C’est un man­teau croisé, fermé par une double ran­gée de trois bou­tons. Quelqu’un de plus maigre a déplacé le bou­ton­nage pour le res­ser­rer, et les traces des pré­cé­dentes attaches, des nœuds de fil noir épais, sub­sistent à l’endroit de la cou­ture. Un trou signale l’absence d’un bou­ton qui devait fer– mer le col, une éti­quette blanche au bout d’un fil rouge pend du revers de four­rure noire. Je la sou­lève, rien n’y est écrit. Je débou­tonne le man­teau à la recherche d’une marque quel­conque, le nom d’un maga­sin ou d’un cou­tu­rier. Rien.
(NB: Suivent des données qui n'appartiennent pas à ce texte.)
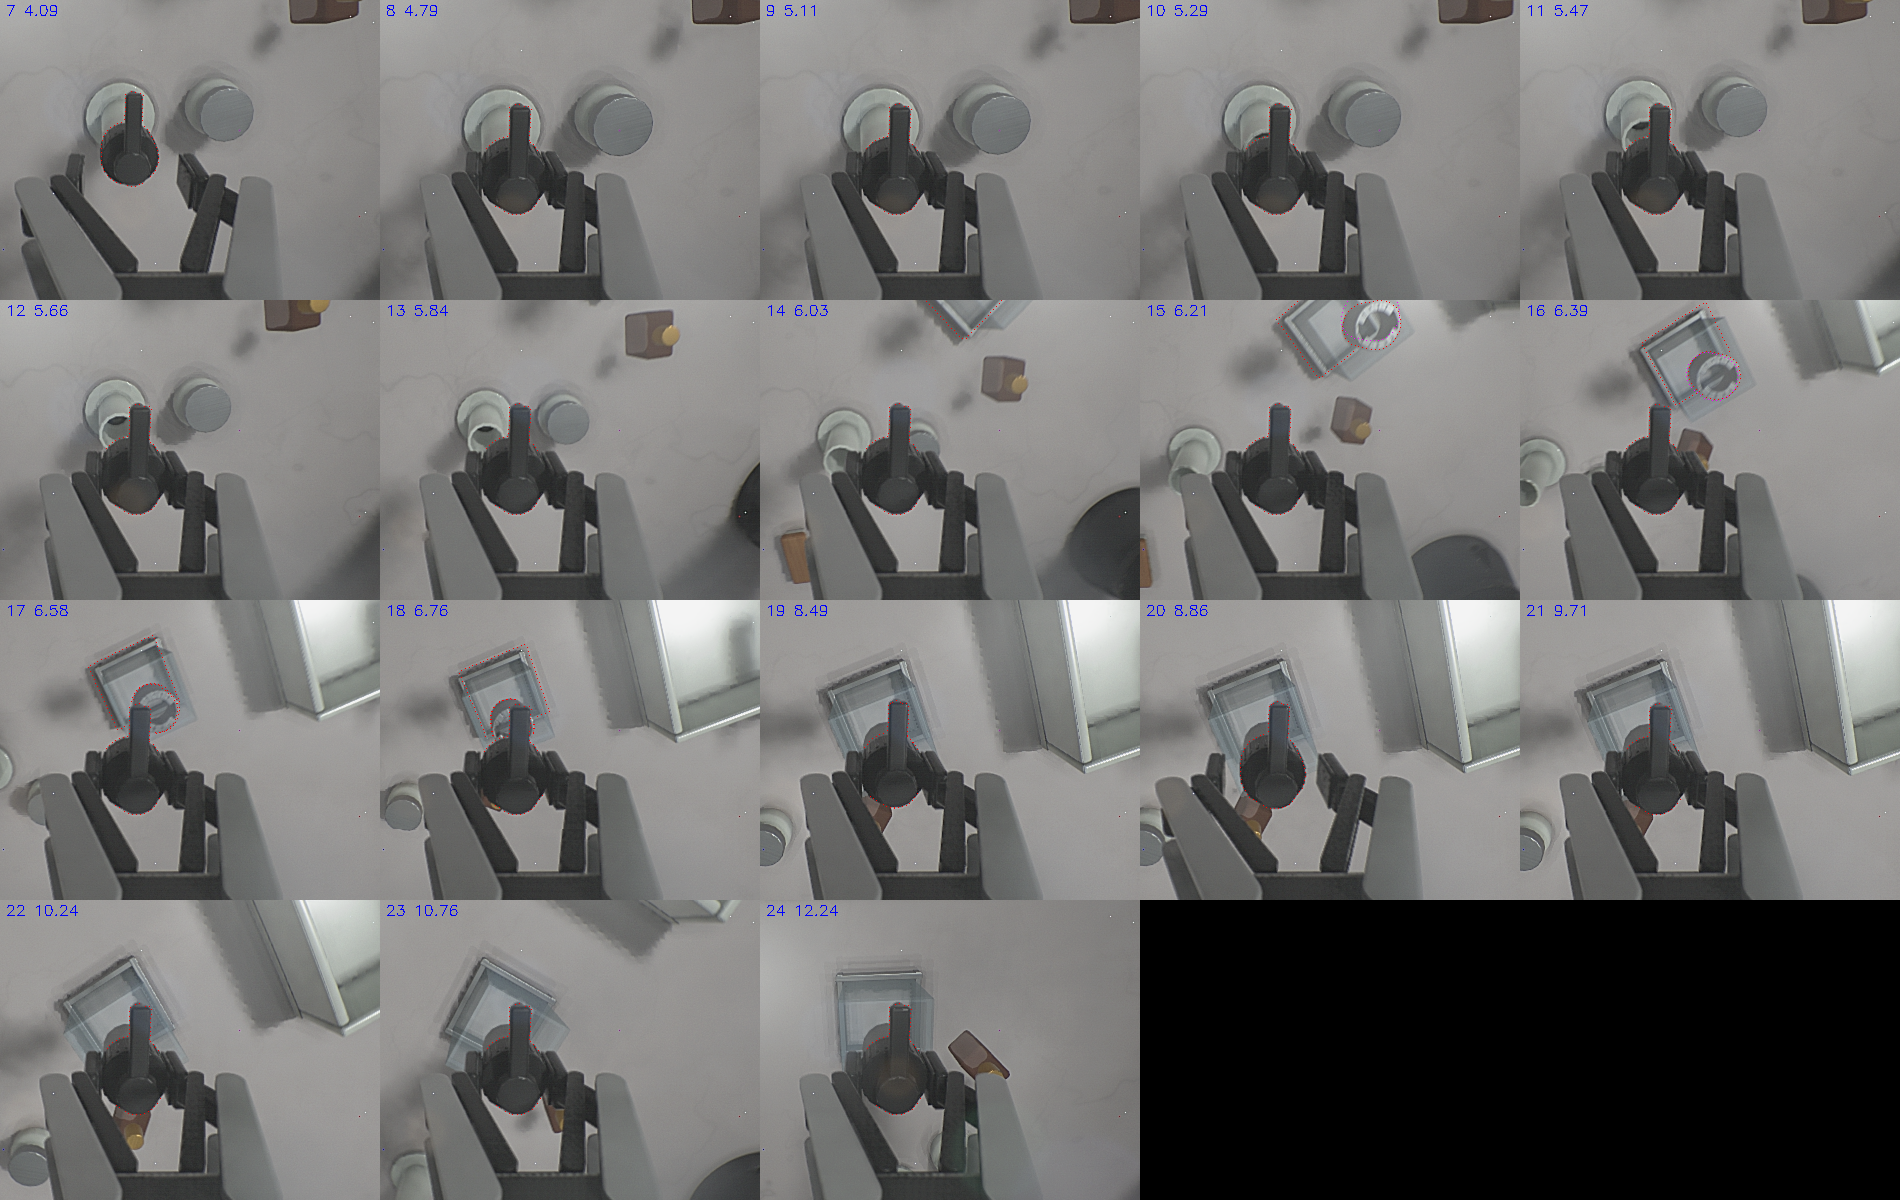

M’enhardissant, je glisse les mains dans les poches, tou­jours rien. M. Bru­son s’impatiente, je le sens, mais je ne par­viens pas à me déta­cher de cette image inerte et poi­gnante. La pelisse gît ouverte main­te­nant, lais­sant voir sa dou­blure de loutre pelée et man­gée aux mites. Je ne me décide pas à par­tir. Après tout, il ne s’est écoulé que quelques minutes, et j’ai devant moi le man­teau dont Proust s’est enve­loppé pen­dant tant d’années, celui qu’il éten­dait sur ses cou­ver­tures quand il écri­vait la Recherche dans son lit. Les mots de Marthe Bibesco me tra­versent l’esprit: « Mar­cel Proust vint s’asseoir au bal en face de moi, sur une petite chaise dorée, livide et barbu, avec sa pelisse de four­rure, son visage de dou­leur et ses yeux qui voyaient la nuit. »

Je remer­cie M. Bru­son, qui range le man­teau avec déli­ca­tesse. Il le bourre à nou­veau de papier, le bou­tonne, le recouvre des grands draps de papier de soie et referme le long cou­vercle en car­ton. Il sou­lève la boîte, la replace tout en haut de l’étagère en métal. Avant de par­tir, je jette un der­nier regard der­rière moi. Sur un côté de la boîte, au feutre noir, en grandes capi­tales, est écrit : « man­teau de Proust ».

Je tra­verse à nou­veau la magni­fique cour du musée Car­na­va­let et fran­chis la porte laté­rale, par où, grâce à l’aimable sol­li­ci­tude du direc­teur, Jean-Marc Léri, j’étais entrée, au 29 de la rue de Sévigné.”